I get to mile 8 and see the beloved Deltas.  I sneak a quick hug from Katherine, not in her dress as promised but I’m so glad to see her that I overlook it.

Eight and nine were inside the park and very scenic.  I notice a tingling in my right foot but run on.  More than a third finished!  I catch the InsideOut crew – Lisa, Donna and Kiersten for the first time in the park.  Lisa and Donna have cameras and I give my best fun/triumphant pose.  Thinking of Kiersten keeps me occupied for the rest of Overton Park.  This year she completed an Ironman Triathlon and won her age division.  She’s run in multiple marathons and is someone I look to for fitness inspiration.

Mile 10 and 11 are a long, straight stretch down Poplar but Chris is going to be at Angelus, right past mile 10.  I run past Angelus and he’s not there.  Maybe he’s at McNeil with Marc and Jeff.  Get to McNeil and still don’t see them.  A little disappointed, I cheer myself up by convincing myself it’s because I was running faster than I anticipated and they just missed me.

Eleven goes right past another children’s hospital – LeBonheur.  There is construction underway for a new wing of the hospital and the kids’ faces are blown up and cover the fences for that entire block.  Seeing the smiles and hope on their faces was like having twenty more cheerleaders on the run.  My energy was instantly re-filled.  If they can fight, I can absolutely finish this marathon.  Someone trips on the trolley tracks in mile twelve and I’m thankful it wasn’t me!  She hops up and keeps running while I squeeze down some more Gu.

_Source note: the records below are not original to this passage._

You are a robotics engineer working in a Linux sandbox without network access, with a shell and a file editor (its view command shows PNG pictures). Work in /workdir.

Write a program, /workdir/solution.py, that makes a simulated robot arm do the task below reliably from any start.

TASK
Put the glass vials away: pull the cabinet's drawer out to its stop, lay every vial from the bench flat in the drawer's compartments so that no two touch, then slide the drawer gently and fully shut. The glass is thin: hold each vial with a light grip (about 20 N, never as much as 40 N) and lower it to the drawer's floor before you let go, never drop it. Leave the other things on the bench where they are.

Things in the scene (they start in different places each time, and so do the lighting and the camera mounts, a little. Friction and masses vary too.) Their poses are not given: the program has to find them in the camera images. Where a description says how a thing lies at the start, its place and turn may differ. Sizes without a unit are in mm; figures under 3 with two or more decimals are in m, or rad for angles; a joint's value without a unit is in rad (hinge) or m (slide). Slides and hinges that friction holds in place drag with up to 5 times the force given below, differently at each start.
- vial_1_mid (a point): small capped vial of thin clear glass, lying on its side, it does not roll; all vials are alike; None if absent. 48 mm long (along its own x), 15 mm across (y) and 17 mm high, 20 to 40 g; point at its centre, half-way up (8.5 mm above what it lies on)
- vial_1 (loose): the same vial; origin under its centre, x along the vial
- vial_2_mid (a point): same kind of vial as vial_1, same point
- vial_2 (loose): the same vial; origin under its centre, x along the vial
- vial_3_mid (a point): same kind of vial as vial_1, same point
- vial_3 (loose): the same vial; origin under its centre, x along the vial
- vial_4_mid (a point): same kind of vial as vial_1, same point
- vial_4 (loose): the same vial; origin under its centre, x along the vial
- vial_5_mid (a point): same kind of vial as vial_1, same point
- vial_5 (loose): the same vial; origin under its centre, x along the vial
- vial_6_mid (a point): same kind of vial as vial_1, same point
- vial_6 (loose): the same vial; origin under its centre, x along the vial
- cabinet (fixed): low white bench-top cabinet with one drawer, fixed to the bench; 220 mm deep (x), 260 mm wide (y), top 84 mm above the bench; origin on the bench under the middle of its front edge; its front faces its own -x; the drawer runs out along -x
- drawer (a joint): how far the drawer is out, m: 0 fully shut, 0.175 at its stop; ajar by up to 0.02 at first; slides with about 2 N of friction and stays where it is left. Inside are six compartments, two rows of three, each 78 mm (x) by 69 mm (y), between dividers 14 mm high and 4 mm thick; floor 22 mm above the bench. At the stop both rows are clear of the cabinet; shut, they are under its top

At mile thirteen, there was a big sign pointing the half-marathoners towards their finish line and the full marathoners down the road to the second half.  It absolutely crossed my mind to turn, but with the encouragement of fans on the road, I choose the path less traveled.  Suddenly, it’s just me on the course.  The tingling is in both feet now but I dismiss it.  I’m halfway there and headed back down Beale Street.  I’m feeling confident but aware of aches and pains.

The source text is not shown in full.